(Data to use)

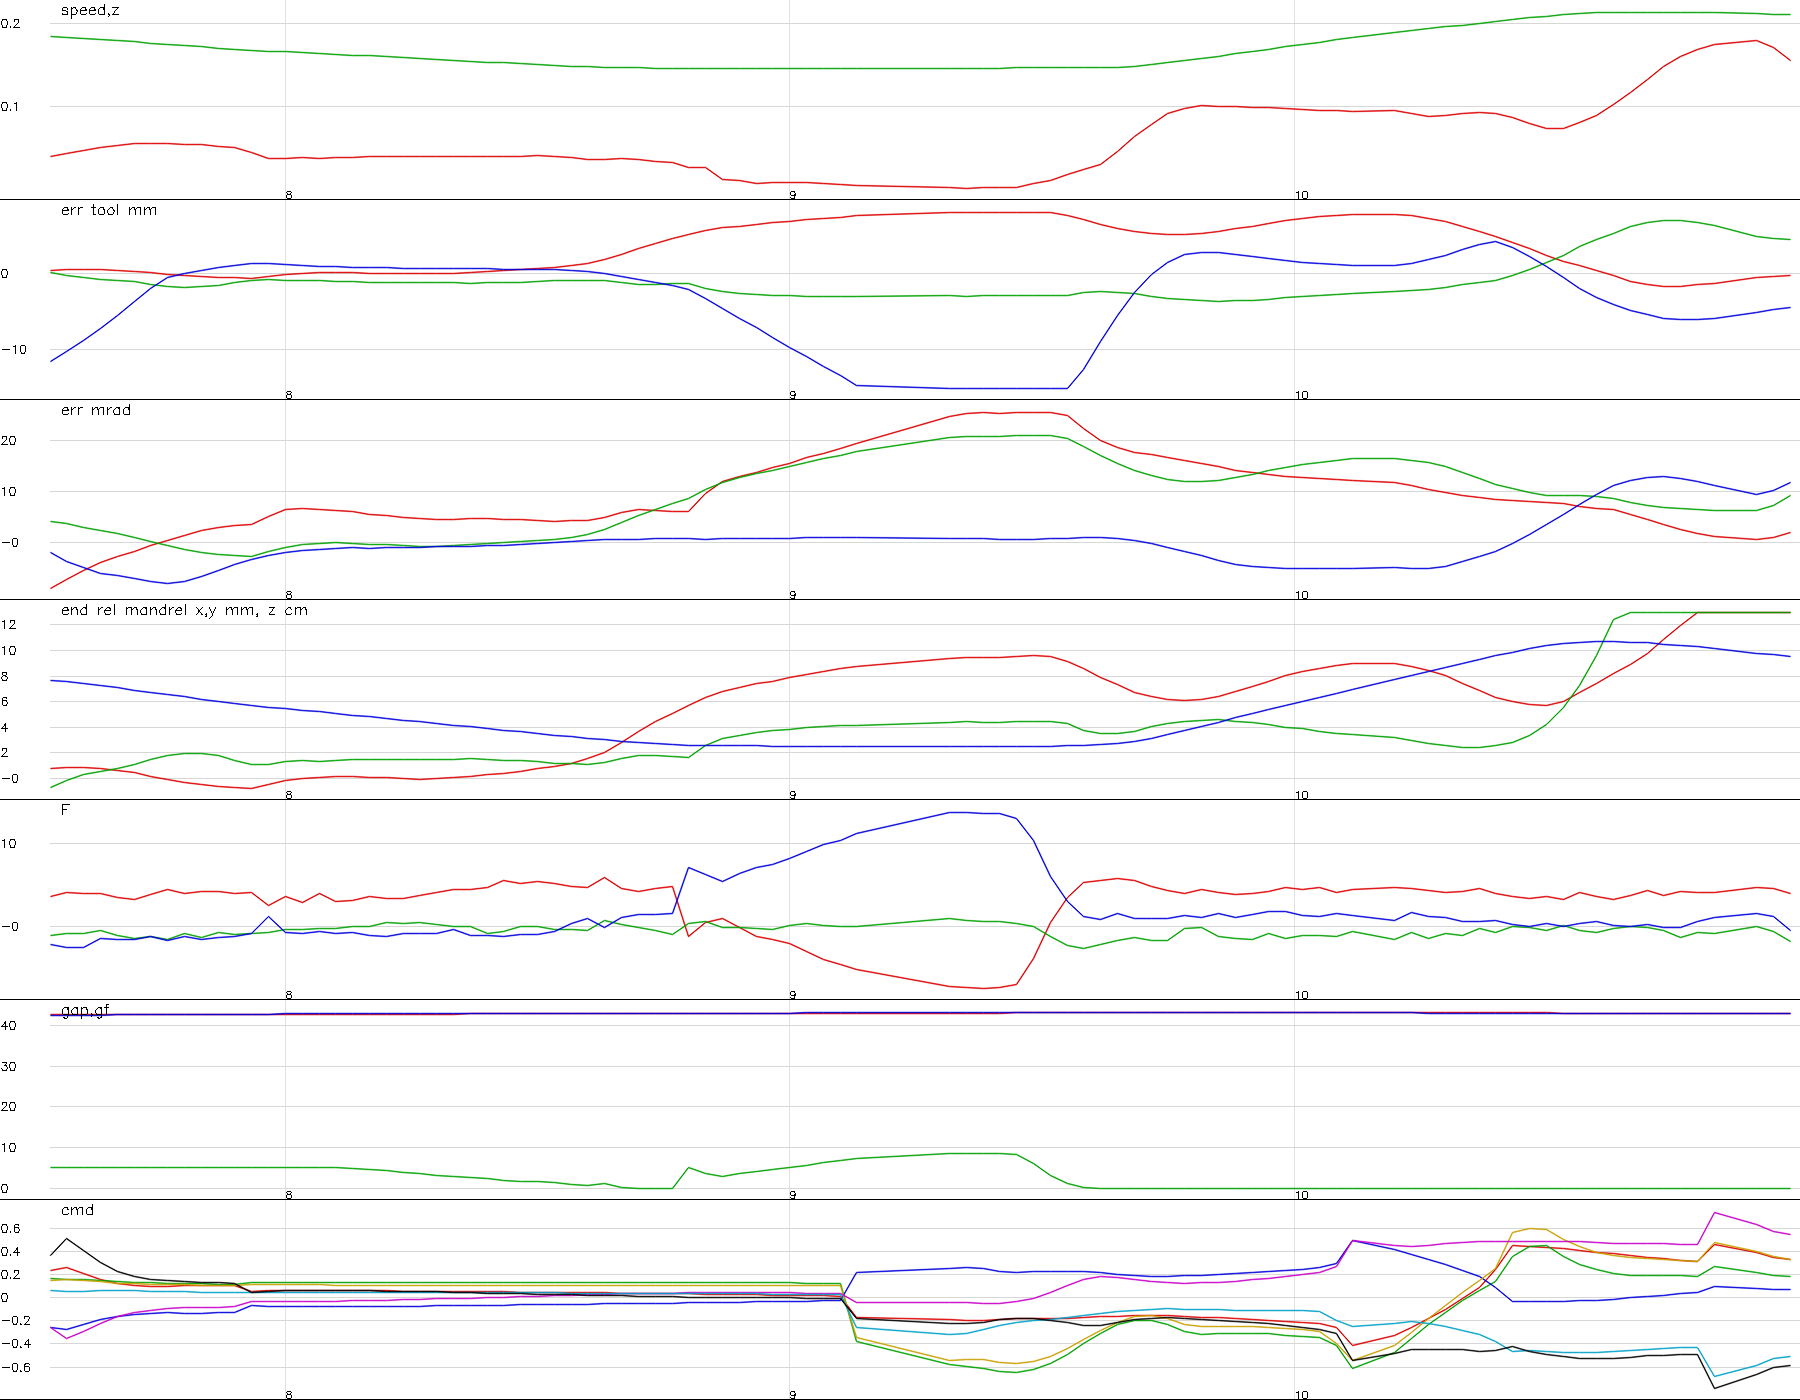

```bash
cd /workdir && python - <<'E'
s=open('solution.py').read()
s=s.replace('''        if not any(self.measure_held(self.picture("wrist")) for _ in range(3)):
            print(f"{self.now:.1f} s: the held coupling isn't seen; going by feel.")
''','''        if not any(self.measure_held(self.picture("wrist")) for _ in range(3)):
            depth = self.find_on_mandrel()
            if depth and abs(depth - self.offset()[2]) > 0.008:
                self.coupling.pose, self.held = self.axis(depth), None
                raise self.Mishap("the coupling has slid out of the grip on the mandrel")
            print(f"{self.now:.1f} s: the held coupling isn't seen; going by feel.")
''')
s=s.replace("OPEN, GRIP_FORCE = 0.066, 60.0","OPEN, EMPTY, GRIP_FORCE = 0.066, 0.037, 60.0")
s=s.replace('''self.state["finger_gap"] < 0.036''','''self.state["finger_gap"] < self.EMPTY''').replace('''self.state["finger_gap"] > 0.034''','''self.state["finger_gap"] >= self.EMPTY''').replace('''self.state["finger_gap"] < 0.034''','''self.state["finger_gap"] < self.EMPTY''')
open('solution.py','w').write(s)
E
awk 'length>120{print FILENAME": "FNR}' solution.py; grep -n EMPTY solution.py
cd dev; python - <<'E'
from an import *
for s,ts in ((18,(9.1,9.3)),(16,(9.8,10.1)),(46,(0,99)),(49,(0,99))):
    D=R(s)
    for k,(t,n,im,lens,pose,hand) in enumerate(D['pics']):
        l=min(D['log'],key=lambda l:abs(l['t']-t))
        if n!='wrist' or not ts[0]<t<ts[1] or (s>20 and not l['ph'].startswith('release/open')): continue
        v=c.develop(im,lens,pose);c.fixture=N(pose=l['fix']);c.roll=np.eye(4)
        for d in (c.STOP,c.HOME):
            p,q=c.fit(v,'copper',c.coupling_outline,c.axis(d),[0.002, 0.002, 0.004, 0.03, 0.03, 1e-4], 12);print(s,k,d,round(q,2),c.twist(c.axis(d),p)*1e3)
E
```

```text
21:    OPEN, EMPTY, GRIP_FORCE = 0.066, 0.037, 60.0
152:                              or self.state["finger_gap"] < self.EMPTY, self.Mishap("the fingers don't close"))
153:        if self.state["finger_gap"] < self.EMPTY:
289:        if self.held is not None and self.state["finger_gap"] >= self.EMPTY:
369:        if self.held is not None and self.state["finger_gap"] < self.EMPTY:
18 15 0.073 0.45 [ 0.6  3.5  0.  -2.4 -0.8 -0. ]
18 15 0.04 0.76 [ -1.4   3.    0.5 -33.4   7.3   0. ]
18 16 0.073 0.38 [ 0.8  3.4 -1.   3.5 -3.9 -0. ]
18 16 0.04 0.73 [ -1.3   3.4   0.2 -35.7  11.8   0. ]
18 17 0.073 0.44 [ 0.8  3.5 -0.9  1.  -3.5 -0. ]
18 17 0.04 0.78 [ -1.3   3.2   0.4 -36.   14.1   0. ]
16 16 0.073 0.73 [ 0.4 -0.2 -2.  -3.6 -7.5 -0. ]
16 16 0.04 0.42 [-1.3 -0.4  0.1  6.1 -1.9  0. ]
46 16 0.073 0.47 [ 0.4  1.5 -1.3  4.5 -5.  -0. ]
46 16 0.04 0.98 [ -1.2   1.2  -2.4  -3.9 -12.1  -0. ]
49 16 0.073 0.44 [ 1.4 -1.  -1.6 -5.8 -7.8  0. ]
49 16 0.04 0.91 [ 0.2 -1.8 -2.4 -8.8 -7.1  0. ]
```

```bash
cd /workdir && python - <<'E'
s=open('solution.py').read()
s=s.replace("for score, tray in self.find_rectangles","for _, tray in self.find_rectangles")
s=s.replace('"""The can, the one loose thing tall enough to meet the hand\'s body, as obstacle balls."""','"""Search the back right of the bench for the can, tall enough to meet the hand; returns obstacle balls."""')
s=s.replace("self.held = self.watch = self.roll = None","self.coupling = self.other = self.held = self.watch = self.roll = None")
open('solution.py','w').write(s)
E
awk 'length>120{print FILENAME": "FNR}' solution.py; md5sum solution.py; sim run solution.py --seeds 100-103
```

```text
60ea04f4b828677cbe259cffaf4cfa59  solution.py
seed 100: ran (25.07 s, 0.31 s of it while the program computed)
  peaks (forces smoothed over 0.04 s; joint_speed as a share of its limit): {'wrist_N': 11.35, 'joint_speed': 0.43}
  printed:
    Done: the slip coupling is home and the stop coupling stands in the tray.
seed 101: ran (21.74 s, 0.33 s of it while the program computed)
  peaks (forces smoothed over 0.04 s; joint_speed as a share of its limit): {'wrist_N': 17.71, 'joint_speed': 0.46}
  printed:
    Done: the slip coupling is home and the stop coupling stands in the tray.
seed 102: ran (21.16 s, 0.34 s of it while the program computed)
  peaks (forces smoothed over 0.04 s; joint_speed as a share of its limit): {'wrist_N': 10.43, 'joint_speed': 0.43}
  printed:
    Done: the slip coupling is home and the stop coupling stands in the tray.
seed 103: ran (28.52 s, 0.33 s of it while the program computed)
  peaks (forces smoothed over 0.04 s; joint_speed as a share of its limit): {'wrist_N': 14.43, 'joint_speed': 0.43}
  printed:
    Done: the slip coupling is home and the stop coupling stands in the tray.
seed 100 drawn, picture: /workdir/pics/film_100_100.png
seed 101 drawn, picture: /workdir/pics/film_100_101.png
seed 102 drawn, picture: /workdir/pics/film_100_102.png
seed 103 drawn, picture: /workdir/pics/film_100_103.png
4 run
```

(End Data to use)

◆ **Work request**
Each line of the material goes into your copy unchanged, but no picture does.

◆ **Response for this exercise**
```bash
cd /workdir && python - <<'E'
s=open('solution.py').read()
s=s.replace('''        if not any(self.measure_held(self.picture("wrist")) for _ in range(3)):
            print(f"{self.now:.1f} s: the held coupling isn't seen; going by feel.")
''','''        if not any(self.measure_held(self.picture("wrist")) for _ in range(3)):
            depth = self.find_on_mandrel()
            if depth and abs(depth - self.offset()[2]) > 0.008:
                self.coupling.pose, self.held = self.axis(depth), None
                raise self.Mishap("the coupling has slid out of the grip on the mandrel")
            print(f"{self.now:.1f} s: the held coupling isn't seen; going by feel.")
''')
s=s.replace("OPEN, GRIP_FORCE = 0.066, 60.0","OPEN, EMPTY, GRIP_FORCE = 0.066, 0.037, 60.0")
s=s.replace('''self.state["finger_gap"] < 0.036''','''self.state["finger_gap"] < self.EMPTY''').replace('''self.state["finger_gap"] > 0.034''','''self.state["finger_gap"] >= self.EMPTY''').replace('''self.state["finger_gap"] < 0.034''','''self.state["finger_gap"] < self.EMPTY''')
open('solution.py','w').write(s)
E
awk 'length>120{print FILENAME": "FNR}' solution.py; grep -n EMPTY solution.py
cd dev; python - <<'E'
from an import *
for s,ts in ((18,(9.1,9.3)),(16,(9.8,10.1)),(46,(0,99)),(49,(0,99))):
    D=R(s)
    for k,(t,n,im,lens,pose,hand) in enumerate(D['pics']):
        l=min(D['log'],key=lambda l:abs(l['t']-t))
        if n!='wrist' or not ts[0]<t<ts[1] or (s>20 and not l['ph'].startswith('release/open')): continue
        v=c.develop(im,lens,pose);c.fixture=N(pose=l['fix']);c.roll=np.eye(4)
        for d in (c.STOP,c.HOME):
            p,q=c.fit(v,'copper',c.coupling_outline,c.axis(d),[0.002, 0.002, 0.004, 0.03, 0.03, 1e-4], 12);print(s,k,d,round(q,2),c.twist(c.axis(d),p)*1e3)
E
```

```text
21:    OPEN, EMPTY, GRIP_FORCE = 0.066, 0.037, 60.0
152:                              or self.state["finger_gap"] < self.EMPTY, self.Mishap("the fingers don't close"))
153:        if self.state["finger_gap"] < self.EMPTY:
289:        if self.held is not None and self.state["finger_gap"] >= self.EMPTY:
369:        if self.held is not None and self.state["finger_gap"] < self.EMPTY:
18 15 0.073 0.45 [ 0.6  3.5  0.  -2.4 -0.8 -0. ]
18 15 0.04 0.76 [ -1.4   3.    0.5 -33.4   7.3   0. ]
18 16 0.073 0.38 [ 0.8  3.4 -1.   3.5 -3.9 -0. ]
18 16 0.04 0.73 [ -1.3   3.4   0.2 -35.7  11.8   0. ]
18 17 0.073 0.44 [ 0.8  3.5 -0.9  1.  -3.5 -0. ]
18 17 0.04 0.78 [ -1.3   3.2   0.4 -36.   14.1   0. ]
16 16 0.073 0.73 [ 0.4 -0.2 -2.  -3.6 -7.5 -0. ]
16 16 0.04 0.42 [-1.3 -0.4  0.1  6.1 -1.9  0. ]
46 16 0.073 0.47 [ 0.4  1.5 -1.3  4.5 -5.  -0. ]
46 16 0.04 0.98 [ -1.2   1.2  -2.4  -3.9 -12.1  -0. ]
49 16 0.073 0.44 [ 1.4 -1.  -1.6 -5.8 -7.8  0. ]
49 16 0.04 0.91 [ 0.2 -1.8 -2.4 -8.8 -7.1  0. ]
```

```bash
cd /workdir && python - <<'E'
s=open('solution.py').read()
s=s.replace("for score, tray in self.find_rectangles","for _, tray in self.find_rectangles")
s=s.replace('"""The can, the one loose thing tall enough to meet the hand\'s body, as obstacle balls."""','"""Search the back right of the bench for the can, tall enough to meet the hand; returns obstacle balls."""')
s=s.replace("self.held = self.watch = self.roll = None","self.coupling = self.other = self.held = self.watch = self.roll = None")
open('solution.py','w').write(s)
E
awk 'length>120{print FILENAME": "FNR}' solution.py; md5sum solution.py; sim run solution.py --seeds 100-103
```

```text
60ea04f4b828677cbe259cffaf4cfa59  solution.py
seed 100: ran (25.07 s, 0.31 s of it while the program computed)
  peaks (forces smoothed over 0.04 s; joint_speed as a share of its limit): {'wrist_N': 11.35, 'joint_speed': 0.43}
  printed:
    Done: the slip coupling is home and the stop coupling stands in the tray.
seed 101: ran (21.74 s, 0.33 s of it while the program computed)
  peaks (forces smoothed over 0.04 s; joint_speed as a share of its limit): {'wrist_N': 17.71, 'joint_speed': 0.46}
  printed:
    Done: the slip coupling is home and the stop coupling stands in the tray.
seed 102: ran (21.16 s, 0.34 s of it while the program computed)
  peaks (forces smoothed over 0.04 s; joint_speed as a share of its limit): {'wrist_N': 10.43, 'joint_speed': 0.43}
  printed:
    Done: the slip coupling is home and the stop coupling stands in the tray.
seed 103: ran (28.52 s, 0.33 s of it while the program computed)
  peaks (forces smoothed over 0.04 s; joint_speed as a share of its limit): {'wrist_N': 14.43, 'joint_speed': 0.43}
  printed:
    Done: the slip coupling is home and the stop coupling stands in the tray.
seed 100 drawn, picture: /workdir/pics/film_100_100.png
seed 101 drawn, picture: /workdir/pics/film_100_101.png
seed 102 drawn, picture: /workdir/pics/film_100_102.png
seed 103 drawn, picture: /workdir/pics/film_100_103.png
4 run
```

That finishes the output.